In the tension test, maximum loads (Fmax-tension) for truss connections at 0° angle with G. arborea timber, the Fmax-tension is greater for screw truss connection, but is significantly equal to metal plates; and both truss connections greater than truss connections with nails (Figure 4a). As for T. grandis at 0° angle, the three fasteners do not show significant differences (Figure 4b). Meanwhile, truss connections at 90° with metal plate in G. arborea were statistically higher. However, for truss connections of this species with nails and screws, the value of Fmax-tension were statistically equal (Figure 4a). For T. grandis the three fasteners used in the 90° truss connections are statistically different, the analysis found that truss connections with plates have less Fmax-tension than truss connections with nails, but higher in Fmax-tension than truss connections with screws (Figure 4b).
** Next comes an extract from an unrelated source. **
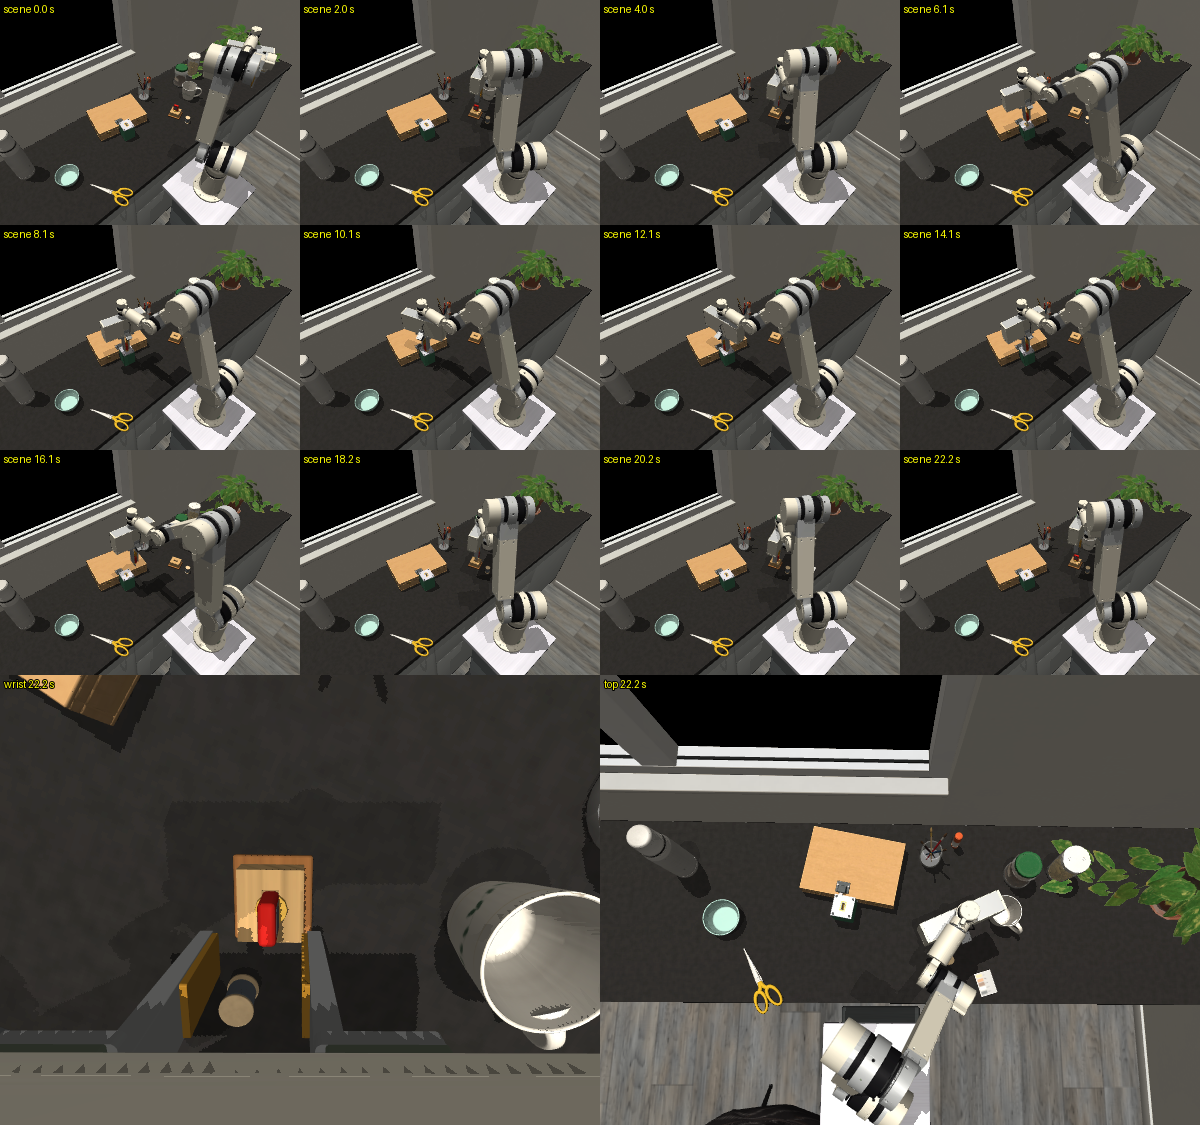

In the compression test, in truss connections at angles of 0° and 90° with G. arborea timber, displacement was greater for truss connections with screws and statistically greater than truss connections with metal plates and nails. On the contrary, for 0° and 90° angles with this same species, the greatest displacement occurs with nails and is statistically different from truss connections with metal plates and screws that share statistical similarity with each other (Figure 5a). For truss connections with T. grandis timber at 0° angle, the three types of truss connections do not show significant differences in the displacement of the truss connection. In the case of 90° angle, truss connections with metal plate and screw have a higher displacement value, and the displacement is statistically greater than truss connections with nails (Figure 5b). As for truss connections of T. grandis at 0° in tension, the highest values of displacement occur for truss connections with nails and screws and in turn are significantly different from truss connections with metal plates (Figure 5b). In the 90° angle, the greatest displacement in tension occurs in truss connections with nails and in the case of truss connections with metal plates and screws do not differ with the nails (Figure 5a-b).

FIGURE 5
Maximum displacement in truss connections made using different angles and fasteners from Gmelina arborea and Tectona grandis, tested in compression (a-b) and tension (a-b). Note: Letters A-B, indicate significant statistical differences between fasteners at 95%.
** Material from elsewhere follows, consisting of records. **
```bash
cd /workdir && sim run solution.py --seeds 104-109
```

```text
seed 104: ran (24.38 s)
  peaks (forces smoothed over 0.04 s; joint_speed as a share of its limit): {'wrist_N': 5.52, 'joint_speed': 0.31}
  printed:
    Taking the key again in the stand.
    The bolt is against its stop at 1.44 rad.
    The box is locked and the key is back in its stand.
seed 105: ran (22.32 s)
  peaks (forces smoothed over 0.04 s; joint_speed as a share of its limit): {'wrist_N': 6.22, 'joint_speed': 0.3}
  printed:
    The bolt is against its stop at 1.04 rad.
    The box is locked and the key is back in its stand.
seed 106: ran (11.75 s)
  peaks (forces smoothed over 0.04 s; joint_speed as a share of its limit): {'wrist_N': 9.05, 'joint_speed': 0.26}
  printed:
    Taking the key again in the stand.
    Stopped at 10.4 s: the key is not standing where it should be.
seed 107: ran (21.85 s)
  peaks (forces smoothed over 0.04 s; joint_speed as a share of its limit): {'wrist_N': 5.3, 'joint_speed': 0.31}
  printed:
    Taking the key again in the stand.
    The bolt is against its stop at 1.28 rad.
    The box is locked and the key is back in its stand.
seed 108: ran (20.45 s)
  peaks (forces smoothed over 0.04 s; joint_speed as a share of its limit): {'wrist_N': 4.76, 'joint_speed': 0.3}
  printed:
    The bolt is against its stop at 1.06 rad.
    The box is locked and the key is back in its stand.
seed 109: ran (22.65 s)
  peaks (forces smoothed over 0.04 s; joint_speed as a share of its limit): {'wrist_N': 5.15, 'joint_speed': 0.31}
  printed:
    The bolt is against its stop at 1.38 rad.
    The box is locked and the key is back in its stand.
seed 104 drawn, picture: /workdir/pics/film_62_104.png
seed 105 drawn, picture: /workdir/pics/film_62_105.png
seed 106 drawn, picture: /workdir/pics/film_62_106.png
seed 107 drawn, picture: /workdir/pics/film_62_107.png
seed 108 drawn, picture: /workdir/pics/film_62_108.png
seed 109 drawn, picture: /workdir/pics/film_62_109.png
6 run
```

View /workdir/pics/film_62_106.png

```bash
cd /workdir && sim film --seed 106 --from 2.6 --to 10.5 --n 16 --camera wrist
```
Load behavior vs. displacement of truss connections

Graphical behavior of the displacement with the load for truss connections with G. arborea in the compression and tension tests, confirms that truss connections with metal plates in both angles of 0° and 90° have the greatest resistance, whereas truss connections with the lowest load value are those truss connections with screws at 90° angle for both tests. For compression, the lowest value is presented for truss connections with screws at 0° angle and in tension, the lowest value is for truss connections with nails for the angle of 90° (Figure 6a-c). In case of the displacement curve of T. grandis truss connections for the compression test, the highest load values are found in truss connections with nails at 90° angles and the lowest load value is for screw truss connections in the 90° angle, but with similar displacements to those that occur in truss connections with nails and screws (Figure 5b). In the tension test, the highest values in load and displacement, again appear in truss connections with metal plates at 90° angles. While the rest of the truss connections have a similar displacement-load ratio, except for truss connections with nails at 90° angles (Figure 6d).

FIGURE 6
Load vs. displacement curves of truss connections made using various angles and fasteners in lumber from Gmelina arborea and Tectona grandis, tested in compression (a-b) and tension (c-d).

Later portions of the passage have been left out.